What is the difference between batch inference and real-time inference in Azure ML?

Batch inference processes a large set of data at once, often on a schedule, and is ideal for offline scenarios like monthly risk scoring. Real-time inference returns a prediction for a single input immediately (milliseconds) and is used for interactive applications like fraud detection on a transaction. Azure ML Pipelines handle batch inference, while Azure ML Endpoints handle real-time inference. On the exam, if the question mentions 'large dataset' or 'scheduled,' choose batch; if it mentions 'low latency' or 'single request,' choose real-time.

What is ParallelRunStep in Azure ML Pipelines?

ParallelRunStep is a step type that enables parallel execution of a Python script (usually scoring) across multiple compute nodes. It splits the input data into mini-batches and distributes them across nodes. You configure the number of nodes, processes per node, and mini-batch size. The entry script must have an `init()` method for loading the model once per node and a `run()` method that processes a mini-batch. It is the primary mechanism for scalable batch inference.

Can I schedule an Azure ML Pipeline to run daily?

Yes. You can create a schedule using the `Schedule.create()` method with a `ScheduleRecurrence` object. For example, to run daily at 3 AM: `ScheduleRecurrence(frequency='Day', interval=1, start_time='2025-01-01T03:00:00')`. You can also use the Azure ML Studio UI to create schedules. Alternatively, you can trigger the pipeline from Azure Data Factory or via Event Grid for event-driven execution.

What compute options are available for batch inference pipelines?

You can use Azure ML Compute Cluster (CPU or GPU), Azure Databricks (for Spark-based processing), or serverless Spark (in preview). The compute target is specified per step. For parallel scoring, a compute cluster with multiple nodes is typical. You can also use low-priority VMs to reduce cost, but they may be preempted. The compute must have the necessary dependencies (e.g., Python packages, Docker image) defined in an environment.
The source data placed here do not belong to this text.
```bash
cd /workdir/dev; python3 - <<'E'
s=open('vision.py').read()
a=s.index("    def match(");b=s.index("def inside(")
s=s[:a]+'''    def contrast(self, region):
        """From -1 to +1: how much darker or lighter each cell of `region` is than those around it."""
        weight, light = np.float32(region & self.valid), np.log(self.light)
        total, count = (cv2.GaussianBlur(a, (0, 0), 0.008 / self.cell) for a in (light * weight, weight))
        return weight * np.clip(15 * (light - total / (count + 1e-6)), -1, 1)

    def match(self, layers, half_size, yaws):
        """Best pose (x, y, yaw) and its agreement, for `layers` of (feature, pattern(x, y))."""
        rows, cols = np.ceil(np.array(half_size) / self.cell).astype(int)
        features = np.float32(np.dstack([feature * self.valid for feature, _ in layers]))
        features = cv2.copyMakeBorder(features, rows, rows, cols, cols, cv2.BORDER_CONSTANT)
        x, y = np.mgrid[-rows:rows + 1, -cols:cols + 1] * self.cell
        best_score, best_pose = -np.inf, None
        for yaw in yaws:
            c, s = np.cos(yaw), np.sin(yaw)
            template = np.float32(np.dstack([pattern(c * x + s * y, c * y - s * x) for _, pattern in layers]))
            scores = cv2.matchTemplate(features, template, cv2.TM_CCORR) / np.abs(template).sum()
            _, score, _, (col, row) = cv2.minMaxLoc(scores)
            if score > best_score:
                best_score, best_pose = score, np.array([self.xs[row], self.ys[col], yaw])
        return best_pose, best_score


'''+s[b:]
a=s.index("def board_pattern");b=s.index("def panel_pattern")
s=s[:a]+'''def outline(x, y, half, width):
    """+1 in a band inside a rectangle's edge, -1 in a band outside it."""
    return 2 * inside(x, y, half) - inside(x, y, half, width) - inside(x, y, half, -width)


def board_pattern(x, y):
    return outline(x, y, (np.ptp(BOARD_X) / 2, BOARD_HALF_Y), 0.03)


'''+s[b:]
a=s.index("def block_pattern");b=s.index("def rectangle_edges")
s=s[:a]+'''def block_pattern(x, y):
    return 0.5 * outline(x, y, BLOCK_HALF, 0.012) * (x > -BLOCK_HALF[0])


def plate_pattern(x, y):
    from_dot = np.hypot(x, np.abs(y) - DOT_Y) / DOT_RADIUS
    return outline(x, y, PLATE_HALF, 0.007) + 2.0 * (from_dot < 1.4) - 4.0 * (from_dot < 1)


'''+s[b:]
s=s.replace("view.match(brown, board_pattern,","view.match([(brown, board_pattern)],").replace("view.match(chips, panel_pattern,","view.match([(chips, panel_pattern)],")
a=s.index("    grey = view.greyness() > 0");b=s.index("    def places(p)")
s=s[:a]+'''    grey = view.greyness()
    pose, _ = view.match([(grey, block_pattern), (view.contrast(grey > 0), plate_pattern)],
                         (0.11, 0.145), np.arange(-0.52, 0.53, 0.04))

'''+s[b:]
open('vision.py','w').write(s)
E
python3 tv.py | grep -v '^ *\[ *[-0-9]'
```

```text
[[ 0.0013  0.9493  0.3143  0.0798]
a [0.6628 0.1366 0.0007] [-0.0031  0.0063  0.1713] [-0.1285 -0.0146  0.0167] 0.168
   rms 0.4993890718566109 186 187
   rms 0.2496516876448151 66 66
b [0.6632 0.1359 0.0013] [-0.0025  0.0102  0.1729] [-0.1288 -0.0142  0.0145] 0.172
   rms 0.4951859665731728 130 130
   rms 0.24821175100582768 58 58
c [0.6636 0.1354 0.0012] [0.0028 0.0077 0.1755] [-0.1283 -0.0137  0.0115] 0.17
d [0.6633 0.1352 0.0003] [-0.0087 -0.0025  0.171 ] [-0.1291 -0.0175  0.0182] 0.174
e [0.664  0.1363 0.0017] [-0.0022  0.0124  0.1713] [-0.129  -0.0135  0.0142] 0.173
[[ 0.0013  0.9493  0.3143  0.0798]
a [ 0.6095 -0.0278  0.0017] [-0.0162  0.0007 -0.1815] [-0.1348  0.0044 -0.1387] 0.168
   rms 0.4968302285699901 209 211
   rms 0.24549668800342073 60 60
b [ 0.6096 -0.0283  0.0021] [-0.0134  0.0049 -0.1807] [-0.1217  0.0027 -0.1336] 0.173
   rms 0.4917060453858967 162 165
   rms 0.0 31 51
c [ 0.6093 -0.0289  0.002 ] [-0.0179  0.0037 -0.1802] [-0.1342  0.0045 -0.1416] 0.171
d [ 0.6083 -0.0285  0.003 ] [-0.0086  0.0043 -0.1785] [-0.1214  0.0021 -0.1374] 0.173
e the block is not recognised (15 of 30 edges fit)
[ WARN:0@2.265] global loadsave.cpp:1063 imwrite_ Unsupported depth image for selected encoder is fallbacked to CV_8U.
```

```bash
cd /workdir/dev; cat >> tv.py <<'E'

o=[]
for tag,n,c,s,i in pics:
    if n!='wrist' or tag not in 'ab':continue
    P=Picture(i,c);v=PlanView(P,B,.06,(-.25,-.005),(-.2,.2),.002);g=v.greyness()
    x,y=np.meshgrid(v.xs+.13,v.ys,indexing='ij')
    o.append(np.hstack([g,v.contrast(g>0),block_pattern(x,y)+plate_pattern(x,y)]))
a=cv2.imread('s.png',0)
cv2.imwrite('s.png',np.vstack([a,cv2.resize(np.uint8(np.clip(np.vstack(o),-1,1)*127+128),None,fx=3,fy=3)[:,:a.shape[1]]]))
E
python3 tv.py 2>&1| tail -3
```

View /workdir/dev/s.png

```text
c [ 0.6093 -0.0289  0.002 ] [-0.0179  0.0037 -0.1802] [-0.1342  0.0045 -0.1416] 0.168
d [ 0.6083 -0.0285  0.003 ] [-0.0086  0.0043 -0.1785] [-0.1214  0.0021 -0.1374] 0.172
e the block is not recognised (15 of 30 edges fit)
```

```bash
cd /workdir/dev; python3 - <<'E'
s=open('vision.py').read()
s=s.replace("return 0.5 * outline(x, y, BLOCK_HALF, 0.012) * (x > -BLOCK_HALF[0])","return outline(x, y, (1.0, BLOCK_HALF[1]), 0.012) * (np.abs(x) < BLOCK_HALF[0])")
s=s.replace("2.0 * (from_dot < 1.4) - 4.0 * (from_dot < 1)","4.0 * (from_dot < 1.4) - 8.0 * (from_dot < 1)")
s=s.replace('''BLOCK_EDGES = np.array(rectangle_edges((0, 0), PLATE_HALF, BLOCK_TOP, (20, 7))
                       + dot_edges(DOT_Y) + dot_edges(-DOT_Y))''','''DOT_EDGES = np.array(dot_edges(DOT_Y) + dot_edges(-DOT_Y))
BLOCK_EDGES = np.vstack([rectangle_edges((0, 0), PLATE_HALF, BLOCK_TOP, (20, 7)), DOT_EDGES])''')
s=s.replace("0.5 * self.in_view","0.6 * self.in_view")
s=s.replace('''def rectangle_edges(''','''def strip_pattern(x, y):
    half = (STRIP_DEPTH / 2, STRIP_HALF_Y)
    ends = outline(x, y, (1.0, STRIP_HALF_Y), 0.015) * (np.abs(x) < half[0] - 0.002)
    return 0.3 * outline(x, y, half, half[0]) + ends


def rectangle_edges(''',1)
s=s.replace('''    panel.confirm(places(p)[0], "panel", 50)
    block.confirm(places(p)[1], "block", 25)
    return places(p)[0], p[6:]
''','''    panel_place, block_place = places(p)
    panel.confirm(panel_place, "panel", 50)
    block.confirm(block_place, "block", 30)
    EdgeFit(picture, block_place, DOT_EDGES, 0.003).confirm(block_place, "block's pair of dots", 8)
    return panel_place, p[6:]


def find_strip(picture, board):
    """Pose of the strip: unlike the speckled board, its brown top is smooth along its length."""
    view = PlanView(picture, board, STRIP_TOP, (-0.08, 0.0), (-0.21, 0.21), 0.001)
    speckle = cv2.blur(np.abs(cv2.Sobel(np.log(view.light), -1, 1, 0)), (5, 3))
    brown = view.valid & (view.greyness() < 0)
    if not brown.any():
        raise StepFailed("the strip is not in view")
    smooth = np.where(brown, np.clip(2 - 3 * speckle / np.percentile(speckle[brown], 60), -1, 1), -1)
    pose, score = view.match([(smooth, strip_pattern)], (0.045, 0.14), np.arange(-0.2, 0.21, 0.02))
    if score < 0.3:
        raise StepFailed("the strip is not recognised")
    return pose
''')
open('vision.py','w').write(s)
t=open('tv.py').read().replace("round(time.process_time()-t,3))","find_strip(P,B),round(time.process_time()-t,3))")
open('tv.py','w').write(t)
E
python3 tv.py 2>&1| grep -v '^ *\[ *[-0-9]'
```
How do I handle errors in a batch inference pipeline?

Azure ML Pipelines have built-in error handling. You can set `error_threshold` in `ParallelRunConfig` to specify how many mini-batch failures are tolerated before the step fails. The default is 0 (fail on first error). You can also set a `retry` policy for steps (default 3 retries with exponential backoff). For debugging, check the logs in Azure ML Studio or use Application Insights. Failed runs can be resubmitted with updated parameters.

What is the role of a dataset in a batch inference pipeline?

The dataset provides the input data for the pipeline. It is registered in Azure ML and can be a `TabularDataset` (for structured data like CSV) or a `FileDataset` (for files like images). The dataset is passed as an input to the pipeline step. Using datasets ensures versioning, reproducibility, and easy access to data stored in Azure Blob or Data Lake. You can also use `PipelineParameter` to pass the dataset path dynamically.

Can I use a custom Docker image in a batch inference pipeline?

Yes. You can define an `Environment` object that uses a custom Docker image from Azure Container Registry (ACR). This is useful when you have specific dependencies (e.g., a custom Python package or a specific CUDA version). The environment is then passed to the `ParallelRunConfig` or `PythonScriptStep`. Using a custom image ensures consistency across runs and avoids dependency conflicts.